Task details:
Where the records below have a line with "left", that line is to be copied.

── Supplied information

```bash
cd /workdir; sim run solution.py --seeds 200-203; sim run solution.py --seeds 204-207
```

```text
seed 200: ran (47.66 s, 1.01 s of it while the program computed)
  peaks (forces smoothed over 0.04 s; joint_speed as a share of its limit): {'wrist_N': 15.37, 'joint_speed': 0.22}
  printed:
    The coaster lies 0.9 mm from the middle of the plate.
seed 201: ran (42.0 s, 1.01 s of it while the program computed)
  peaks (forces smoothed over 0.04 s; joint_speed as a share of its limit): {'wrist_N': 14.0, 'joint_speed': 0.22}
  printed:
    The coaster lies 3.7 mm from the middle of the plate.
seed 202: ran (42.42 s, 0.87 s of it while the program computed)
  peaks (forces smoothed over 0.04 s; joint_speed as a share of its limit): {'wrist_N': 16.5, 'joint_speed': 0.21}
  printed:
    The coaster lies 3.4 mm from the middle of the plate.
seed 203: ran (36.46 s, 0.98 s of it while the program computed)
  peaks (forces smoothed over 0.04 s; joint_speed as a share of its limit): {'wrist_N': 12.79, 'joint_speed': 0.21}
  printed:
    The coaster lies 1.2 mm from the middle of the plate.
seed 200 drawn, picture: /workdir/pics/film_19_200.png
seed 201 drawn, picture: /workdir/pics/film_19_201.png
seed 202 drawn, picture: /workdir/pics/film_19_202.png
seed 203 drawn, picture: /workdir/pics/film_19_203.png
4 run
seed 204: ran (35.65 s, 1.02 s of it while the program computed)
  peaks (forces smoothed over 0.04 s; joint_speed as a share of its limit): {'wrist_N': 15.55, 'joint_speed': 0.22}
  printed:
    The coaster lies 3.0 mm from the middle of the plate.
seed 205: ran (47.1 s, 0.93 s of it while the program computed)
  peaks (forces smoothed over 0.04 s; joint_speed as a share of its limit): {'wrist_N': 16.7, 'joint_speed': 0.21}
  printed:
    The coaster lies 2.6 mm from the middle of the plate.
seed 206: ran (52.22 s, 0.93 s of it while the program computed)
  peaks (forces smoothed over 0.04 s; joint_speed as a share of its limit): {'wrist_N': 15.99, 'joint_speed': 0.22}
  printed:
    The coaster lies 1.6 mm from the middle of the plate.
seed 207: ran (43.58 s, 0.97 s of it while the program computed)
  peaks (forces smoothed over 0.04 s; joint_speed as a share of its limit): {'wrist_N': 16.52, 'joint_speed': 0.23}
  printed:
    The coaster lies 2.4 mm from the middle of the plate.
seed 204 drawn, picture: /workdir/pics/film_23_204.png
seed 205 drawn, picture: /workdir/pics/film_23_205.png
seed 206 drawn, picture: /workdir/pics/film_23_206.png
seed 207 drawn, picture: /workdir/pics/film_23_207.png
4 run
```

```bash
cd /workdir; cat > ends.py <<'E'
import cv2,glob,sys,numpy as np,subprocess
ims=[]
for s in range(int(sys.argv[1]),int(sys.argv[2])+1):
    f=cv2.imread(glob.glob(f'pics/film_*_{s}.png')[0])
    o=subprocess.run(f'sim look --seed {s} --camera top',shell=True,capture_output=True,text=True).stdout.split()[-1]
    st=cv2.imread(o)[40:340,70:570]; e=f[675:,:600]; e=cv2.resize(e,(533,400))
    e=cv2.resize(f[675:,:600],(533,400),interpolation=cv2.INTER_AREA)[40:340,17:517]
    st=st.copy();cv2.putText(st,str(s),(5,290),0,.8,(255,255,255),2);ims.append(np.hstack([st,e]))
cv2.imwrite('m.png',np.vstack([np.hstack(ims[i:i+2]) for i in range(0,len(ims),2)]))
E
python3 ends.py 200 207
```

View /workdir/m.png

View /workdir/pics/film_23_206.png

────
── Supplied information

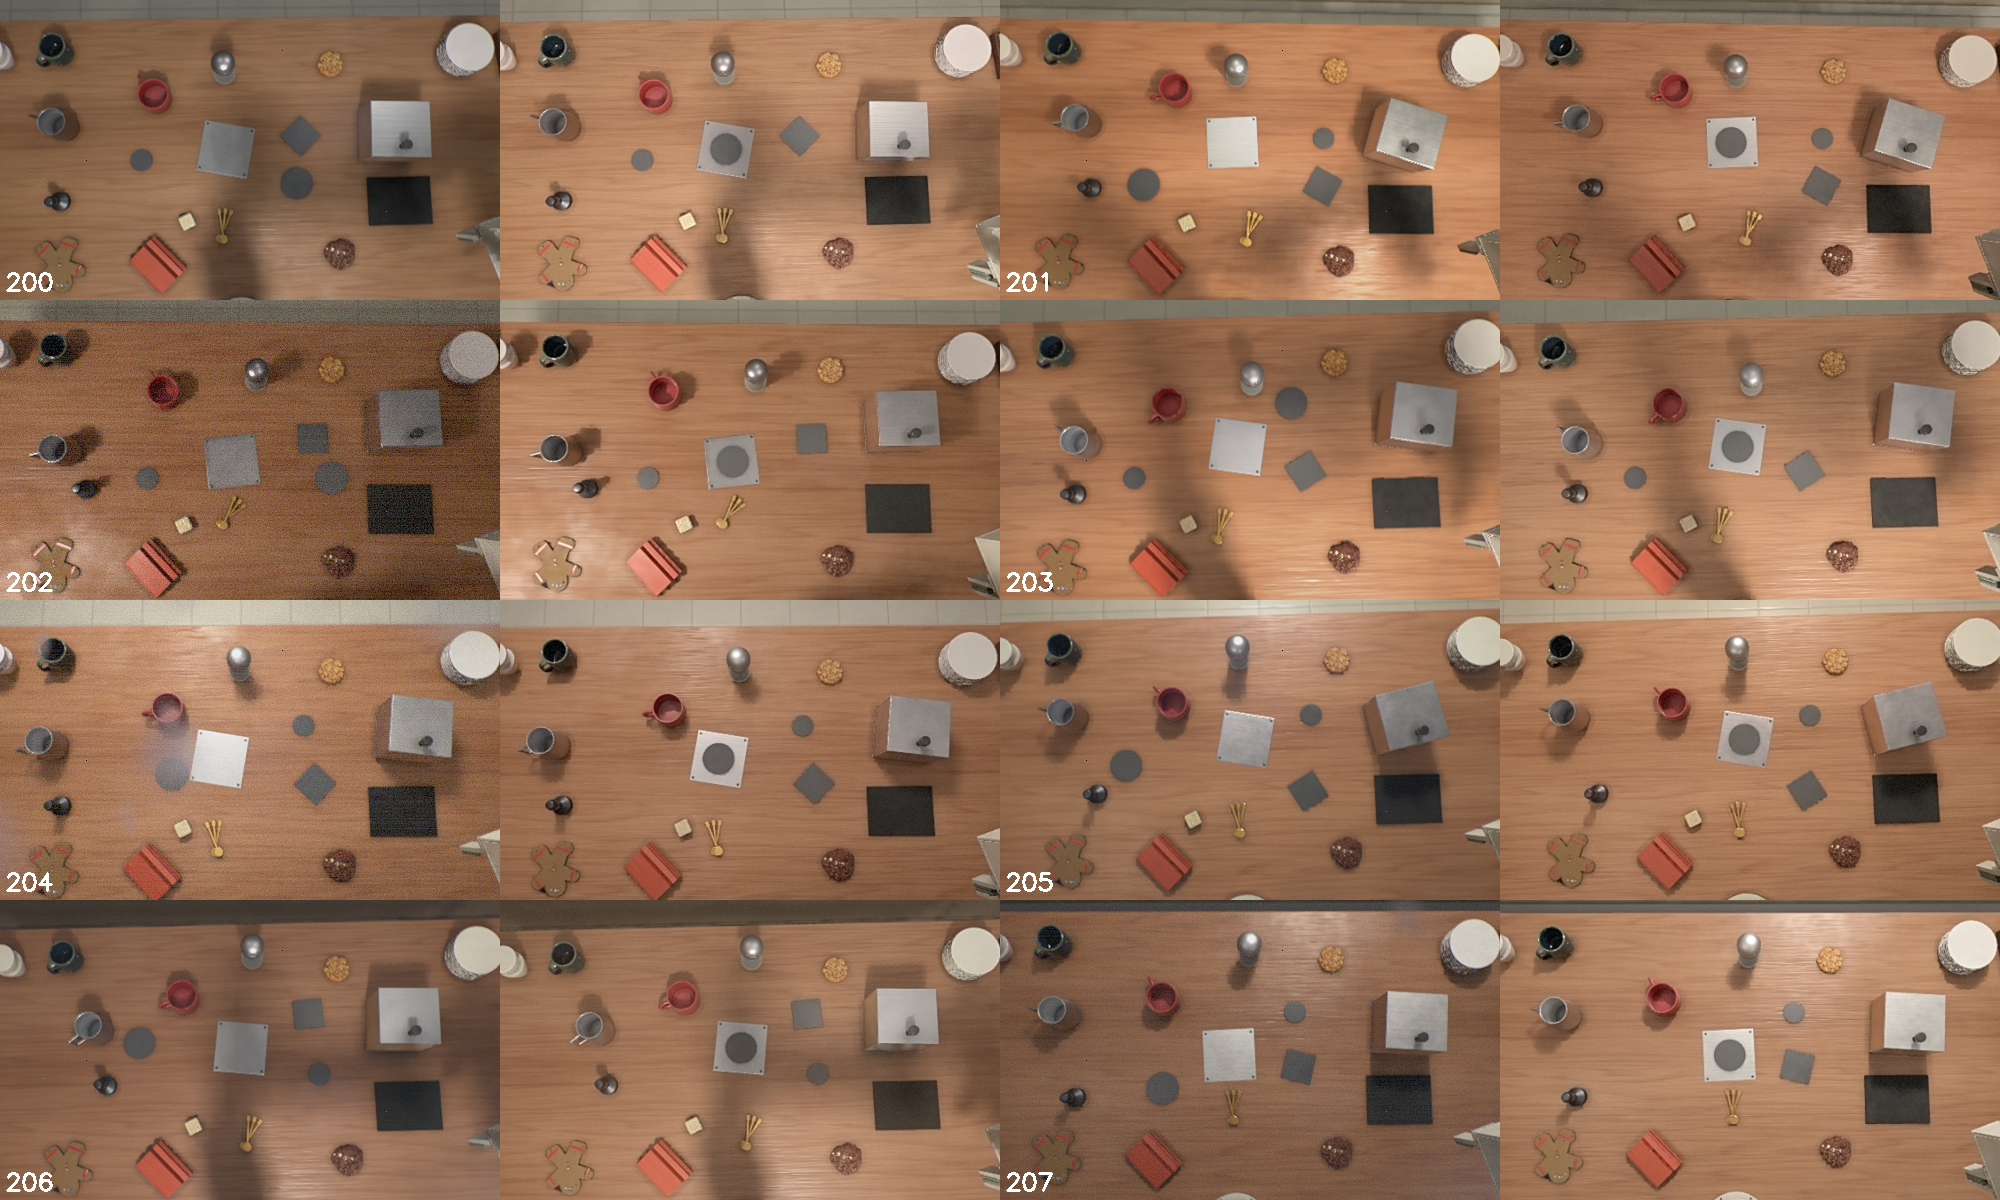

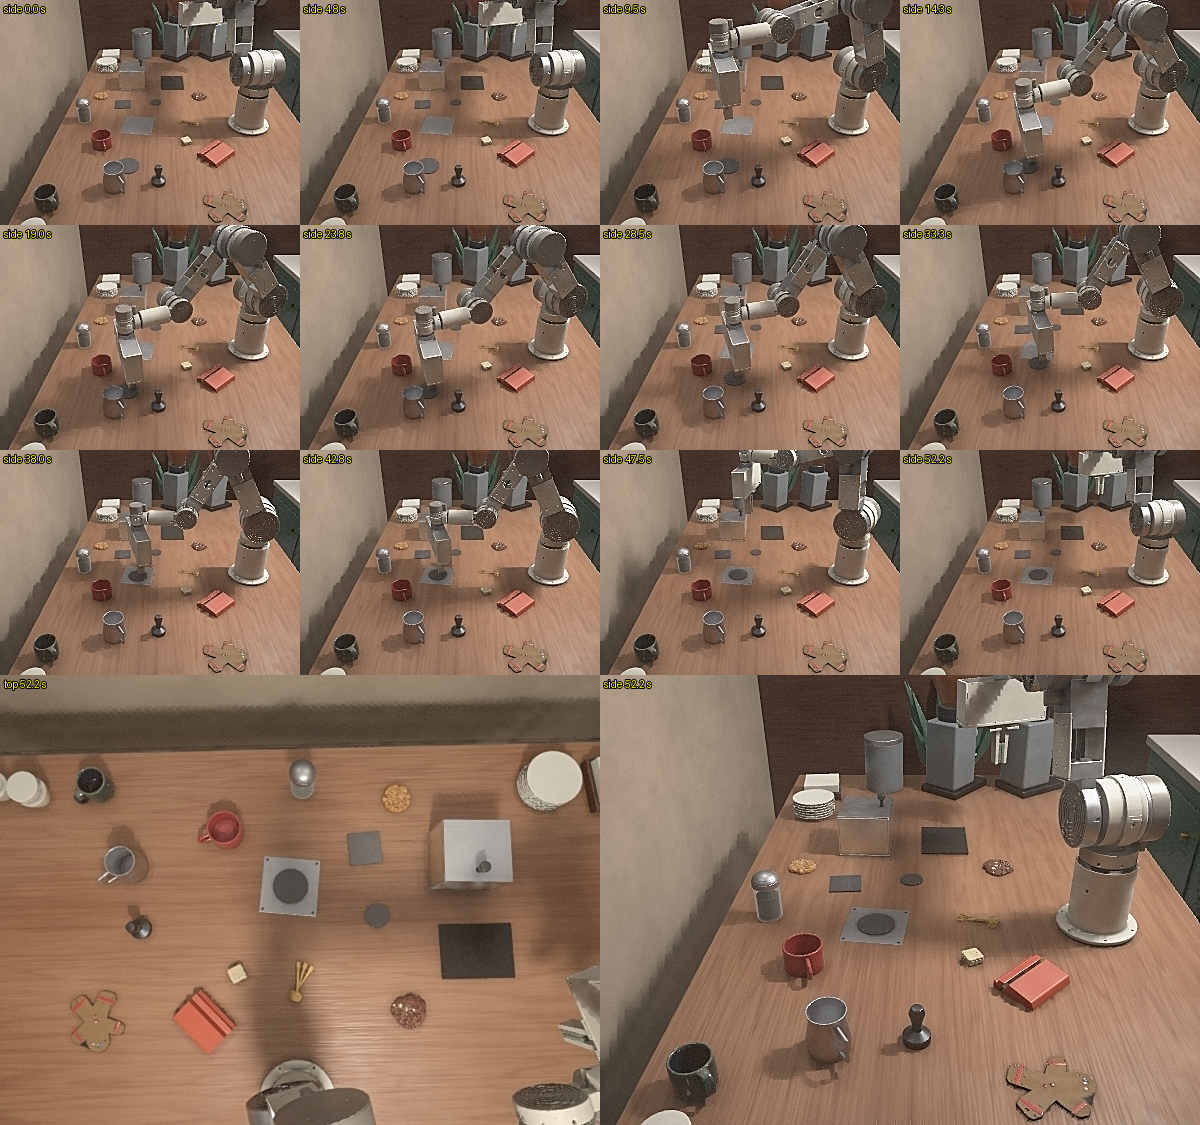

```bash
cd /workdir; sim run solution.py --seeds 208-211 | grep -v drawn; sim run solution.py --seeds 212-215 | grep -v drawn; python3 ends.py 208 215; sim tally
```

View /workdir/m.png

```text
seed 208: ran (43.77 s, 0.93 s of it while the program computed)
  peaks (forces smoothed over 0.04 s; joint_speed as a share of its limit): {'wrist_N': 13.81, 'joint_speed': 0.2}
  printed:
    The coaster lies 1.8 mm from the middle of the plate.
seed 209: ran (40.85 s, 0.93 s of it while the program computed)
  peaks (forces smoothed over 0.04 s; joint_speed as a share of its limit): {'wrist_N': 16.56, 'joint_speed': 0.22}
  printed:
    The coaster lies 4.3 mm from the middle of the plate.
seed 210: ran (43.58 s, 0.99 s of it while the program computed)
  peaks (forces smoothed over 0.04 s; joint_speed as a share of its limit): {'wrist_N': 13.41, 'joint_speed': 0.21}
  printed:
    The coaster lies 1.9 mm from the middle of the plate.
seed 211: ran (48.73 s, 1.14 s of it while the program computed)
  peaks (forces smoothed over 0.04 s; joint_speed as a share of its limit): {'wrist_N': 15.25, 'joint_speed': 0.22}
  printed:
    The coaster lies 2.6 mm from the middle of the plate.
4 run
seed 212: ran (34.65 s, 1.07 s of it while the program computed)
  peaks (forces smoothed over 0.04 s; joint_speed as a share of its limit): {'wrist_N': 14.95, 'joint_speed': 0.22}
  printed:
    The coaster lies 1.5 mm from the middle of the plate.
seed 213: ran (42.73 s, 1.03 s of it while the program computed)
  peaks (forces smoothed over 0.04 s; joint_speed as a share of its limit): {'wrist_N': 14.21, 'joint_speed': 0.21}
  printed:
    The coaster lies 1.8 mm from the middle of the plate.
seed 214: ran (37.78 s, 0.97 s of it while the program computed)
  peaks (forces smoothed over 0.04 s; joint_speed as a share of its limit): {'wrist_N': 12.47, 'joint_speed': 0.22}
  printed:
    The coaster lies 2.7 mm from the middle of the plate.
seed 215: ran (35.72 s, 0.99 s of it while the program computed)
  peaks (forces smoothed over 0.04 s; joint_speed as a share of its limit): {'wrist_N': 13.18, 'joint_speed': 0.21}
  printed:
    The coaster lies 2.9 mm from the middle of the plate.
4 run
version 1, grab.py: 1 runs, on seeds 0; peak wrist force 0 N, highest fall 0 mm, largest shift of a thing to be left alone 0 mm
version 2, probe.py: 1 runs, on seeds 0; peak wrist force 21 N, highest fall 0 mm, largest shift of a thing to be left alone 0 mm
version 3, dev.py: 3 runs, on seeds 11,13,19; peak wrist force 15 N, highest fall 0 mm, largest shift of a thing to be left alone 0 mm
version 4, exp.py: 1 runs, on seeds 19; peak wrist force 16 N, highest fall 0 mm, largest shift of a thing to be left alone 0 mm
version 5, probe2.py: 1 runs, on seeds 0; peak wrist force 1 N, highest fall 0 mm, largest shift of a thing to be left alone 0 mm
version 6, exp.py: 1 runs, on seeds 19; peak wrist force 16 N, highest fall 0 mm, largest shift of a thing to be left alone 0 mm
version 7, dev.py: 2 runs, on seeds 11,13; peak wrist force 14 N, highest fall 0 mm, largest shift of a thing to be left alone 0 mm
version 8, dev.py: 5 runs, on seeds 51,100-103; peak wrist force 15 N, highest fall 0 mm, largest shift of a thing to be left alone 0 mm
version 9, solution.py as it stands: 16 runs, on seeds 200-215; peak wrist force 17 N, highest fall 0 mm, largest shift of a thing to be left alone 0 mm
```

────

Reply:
version 1, grab.py: 1 runs, on seeds 0; peak wrist force 0 N, highest fall 0 mm, largest shift of a thing to be left alone 0 mm
version 2, probe.py: 1 runs, on seeds 0; peak wrist force 21 N, highest fall 0 mm, largest shift of a thing to be left alone 0 mm
version 3, dev.py: 3 runs, on seeds 11,13,19; peak wrist force 15 N, highest fall 0 mm, largest shift of a thing to be left alone 0 mm
version 4, exp.py: 1 runs, on seeds 19; peak wrist force 16 N, highest fall 0 mm, largest shift of a thing to be left alone 0 mm
version 5, probe2.py: 1 runs, on seeds 0; peak wrist force 1 N, highest fall 0 mm, largest shift of a thing to be left alone 0 mm
version 6, exp.py: 1 runs, on seeds 19; peak wrist force 16 N, highest fall 0 mm, largest shift of a thing to be left alone 0 mm
version 7, dev.py: 2 runs, on seeds 11,13; peak wrist force 14 N, highest fall 0 mm, largest shift of a thing to be left alone 0 mm
version 8, dev.py: 5 runs, on seeds 51,100-103; peak wrist force 15 N, highest fall 0 mm, largest shift of a thing to be left alone 0 mm
version 9, solution.py as it stands: 16 runs, on seeds 200-215; peak wrist force 17 N, highest fall 0 mm, largest shift of a thing to be left alone 0 mm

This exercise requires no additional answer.